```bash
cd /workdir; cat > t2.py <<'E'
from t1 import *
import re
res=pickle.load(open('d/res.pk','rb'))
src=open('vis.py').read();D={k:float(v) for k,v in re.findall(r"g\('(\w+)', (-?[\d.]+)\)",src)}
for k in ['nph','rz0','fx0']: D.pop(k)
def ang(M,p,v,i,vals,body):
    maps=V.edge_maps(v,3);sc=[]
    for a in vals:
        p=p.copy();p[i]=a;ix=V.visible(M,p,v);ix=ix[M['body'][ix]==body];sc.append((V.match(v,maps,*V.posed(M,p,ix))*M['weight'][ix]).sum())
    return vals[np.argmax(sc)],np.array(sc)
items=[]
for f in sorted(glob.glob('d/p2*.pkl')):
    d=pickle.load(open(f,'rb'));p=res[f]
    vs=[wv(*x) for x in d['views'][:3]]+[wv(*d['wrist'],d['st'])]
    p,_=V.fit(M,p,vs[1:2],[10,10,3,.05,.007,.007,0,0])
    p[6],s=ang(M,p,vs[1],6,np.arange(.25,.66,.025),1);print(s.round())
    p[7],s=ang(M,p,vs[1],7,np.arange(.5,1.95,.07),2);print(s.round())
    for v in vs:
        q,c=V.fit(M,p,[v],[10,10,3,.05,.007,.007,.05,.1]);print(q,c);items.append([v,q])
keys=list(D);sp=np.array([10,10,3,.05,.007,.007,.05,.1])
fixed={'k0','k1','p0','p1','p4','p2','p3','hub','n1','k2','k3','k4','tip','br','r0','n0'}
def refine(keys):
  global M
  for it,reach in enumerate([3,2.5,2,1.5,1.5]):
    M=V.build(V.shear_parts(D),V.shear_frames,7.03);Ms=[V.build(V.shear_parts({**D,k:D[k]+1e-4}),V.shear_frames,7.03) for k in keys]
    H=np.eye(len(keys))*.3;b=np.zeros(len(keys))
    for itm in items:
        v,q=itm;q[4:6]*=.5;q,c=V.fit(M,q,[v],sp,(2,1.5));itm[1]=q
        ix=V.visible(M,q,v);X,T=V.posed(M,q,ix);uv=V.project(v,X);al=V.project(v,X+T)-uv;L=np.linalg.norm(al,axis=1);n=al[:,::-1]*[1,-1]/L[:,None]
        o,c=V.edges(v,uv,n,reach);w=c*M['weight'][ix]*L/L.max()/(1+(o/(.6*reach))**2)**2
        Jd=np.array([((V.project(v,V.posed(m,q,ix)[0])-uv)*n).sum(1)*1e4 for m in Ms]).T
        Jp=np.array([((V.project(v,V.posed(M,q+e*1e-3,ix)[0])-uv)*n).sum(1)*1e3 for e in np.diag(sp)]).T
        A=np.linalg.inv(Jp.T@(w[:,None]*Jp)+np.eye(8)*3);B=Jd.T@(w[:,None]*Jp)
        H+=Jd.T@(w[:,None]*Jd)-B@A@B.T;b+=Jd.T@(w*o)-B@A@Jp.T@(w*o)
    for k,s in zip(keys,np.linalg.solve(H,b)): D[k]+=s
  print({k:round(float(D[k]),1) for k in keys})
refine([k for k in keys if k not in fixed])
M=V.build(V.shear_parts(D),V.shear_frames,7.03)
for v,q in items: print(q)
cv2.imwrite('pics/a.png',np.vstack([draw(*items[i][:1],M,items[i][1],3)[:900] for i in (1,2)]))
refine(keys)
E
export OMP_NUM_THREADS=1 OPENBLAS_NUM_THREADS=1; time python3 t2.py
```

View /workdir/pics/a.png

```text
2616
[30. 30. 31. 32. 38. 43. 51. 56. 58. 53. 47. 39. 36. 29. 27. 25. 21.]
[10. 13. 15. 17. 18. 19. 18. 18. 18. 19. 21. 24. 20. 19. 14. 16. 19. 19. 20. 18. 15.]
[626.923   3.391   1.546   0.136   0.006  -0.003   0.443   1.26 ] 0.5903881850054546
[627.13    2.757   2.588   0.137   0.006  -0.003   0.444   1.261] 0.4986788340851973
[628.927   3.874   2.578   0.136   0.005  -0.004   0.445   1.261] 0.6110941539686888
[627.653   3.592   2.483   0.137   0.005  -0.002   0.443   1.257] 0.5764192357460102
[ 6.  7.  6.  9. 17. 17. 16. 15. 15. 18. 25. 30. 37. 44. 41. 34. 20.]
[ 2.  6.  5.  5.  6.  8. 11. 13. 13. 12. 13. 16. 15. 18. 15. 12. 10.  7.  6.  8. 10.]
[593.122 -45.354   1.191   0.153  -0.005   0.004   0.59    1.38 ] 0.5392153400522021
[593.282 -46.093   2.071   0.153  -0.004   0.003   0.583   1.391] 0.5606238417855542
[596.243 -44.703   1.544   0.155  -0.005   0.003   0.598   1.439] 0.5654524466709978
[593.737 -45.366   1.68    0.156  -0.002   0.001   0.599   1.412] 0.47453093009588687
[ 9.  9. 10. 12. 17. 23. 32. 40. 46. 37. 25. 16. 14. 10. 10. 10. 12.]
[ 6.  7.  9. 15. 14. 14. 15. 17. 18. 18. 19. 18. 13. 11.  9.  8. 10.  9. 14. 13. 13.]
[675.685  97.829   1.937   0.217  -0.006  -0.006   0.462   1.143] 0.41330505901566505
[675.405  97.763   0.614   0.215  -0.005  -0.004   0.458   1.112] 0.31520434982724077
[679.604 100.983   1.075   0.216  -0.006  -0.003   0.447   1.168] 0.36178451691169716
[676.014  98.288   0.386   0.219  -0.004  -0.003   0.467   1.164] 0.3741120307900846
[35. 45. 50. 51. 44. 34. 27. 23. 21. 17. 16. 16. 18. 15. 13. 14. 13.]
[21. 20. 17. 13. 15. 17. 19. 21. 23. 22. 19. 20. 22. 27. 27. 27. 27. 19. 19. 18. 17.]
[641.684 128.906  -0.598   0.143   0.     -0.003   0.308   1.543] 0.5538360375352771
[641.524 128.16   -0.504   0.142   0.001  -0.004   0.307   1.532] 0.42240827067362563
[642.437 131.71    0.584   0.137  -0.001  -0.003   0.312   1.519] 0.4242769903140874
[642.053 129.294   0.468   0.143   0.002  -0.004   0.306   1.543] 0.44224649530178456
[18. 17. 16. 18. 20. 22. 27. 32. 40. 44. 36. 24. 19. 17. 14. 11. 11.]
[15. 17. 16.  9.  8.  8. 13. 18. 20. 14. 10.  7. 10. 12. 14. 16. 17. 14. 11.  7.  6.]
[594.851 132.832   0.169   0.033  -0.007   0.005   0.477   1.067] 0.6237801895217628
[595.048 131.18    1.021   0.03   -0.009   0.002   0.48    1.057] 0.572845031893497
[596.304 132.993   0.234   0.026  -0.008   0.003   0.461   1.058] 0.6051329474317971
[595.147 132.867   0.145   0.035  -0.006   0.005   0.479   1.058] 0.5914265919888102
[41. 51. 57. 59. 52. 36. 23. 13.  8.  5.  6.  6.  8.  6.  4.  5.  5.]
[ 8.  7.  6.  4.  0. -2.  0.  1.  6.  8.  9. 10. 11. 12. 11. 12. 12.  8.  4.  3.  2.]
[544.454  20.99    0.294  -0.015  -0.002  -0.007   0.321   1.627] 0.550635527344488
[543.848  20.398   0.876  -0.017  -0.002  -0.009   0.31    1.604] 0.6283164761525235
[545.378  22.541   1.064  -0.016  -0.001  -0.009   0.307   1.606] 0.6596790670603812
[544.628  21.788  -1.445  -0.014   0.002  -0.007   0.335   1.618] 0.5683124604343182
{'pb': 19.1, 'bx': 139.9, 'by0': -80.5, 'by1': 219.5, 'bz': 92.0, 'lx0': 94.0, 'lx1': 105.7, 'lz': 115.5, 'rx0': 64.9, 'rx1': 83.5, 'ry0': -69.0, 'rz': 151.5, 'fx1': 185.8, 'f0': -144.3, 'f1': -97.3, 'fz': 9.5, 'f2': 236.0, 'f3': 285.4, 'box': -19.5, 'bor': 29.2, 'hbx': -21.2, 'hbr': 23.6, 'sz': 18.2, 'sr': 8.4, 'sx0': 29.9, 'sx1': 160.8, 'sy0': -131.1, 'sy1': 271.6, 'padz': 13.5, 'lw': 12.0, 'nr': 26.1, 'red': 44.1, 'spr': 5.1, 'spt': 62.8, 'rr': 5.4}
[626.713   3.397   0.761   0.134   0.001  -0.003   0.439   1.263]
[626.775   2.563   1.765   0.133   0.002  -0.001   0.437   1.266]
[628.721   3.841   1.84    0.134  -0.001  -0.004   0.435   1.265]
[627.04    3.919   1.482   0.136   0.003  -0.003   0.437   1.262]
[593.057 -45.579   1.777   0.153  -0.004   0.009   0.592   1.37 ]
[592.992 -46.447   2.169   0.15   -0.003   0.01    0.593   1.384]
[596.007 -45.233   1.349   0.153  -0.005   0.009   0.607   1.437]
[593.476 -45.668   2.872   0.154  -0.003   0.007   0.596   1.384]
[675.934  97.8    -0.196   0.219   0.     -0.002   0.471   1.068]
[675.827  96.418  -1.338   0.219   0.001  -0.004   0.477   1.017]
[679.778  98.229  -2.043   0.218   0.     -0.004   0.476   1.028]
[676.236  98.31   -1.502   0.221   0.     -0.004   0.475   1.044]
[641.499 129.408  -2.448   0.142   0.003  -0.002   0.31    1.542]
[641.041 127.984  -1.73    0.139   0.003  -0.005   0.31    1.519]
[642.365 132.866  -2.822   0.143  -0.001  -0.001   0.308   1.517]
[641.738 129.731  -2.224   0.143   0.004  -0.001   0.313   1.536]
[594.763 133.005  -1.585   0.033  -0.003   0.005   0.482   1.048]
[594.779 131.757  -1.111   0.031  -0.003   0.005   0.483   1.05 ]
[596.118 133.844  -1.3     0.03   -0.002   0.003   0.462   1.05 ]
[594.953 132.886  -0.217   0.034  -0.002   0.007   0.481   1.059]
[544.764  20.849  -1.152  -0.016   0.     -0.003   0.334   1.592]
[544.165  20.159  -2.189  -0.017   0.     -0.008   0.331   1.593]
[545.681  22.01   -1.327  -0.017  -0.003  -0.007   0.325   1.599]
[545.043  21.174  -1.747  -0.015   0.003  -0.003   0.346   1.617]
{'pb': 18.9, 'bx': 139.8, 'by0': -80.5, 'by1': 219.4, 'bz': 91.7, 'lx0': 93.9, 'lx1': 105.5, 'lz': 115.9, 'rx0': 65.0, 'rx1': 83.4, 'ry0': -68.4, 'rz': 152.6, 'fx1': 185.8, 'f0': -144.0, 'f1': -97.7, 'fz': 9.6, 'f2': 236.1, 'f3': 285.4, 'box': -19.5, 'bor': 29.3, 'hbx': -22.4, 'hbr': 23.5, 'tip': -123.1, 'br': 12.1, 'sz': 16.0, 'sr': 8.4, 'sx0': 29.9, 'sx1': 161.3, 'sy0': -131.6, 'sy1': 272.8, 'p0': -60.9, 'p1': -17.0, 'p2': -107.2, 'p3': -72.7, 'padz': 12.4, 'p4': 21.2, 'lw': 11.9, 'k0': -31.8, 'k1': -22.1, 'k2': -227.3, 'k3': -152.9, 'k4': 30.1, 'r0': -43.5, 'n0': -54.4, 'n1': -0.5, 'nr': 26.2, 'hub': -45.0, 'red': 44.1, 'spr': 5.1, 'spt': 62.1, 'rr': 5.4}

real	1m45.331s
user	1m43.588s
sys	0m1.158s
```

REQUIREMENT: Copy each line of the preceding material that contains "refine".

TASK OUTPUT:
def refine(keys):
refine([k for k in keys if k not in fixed])
refine(keys)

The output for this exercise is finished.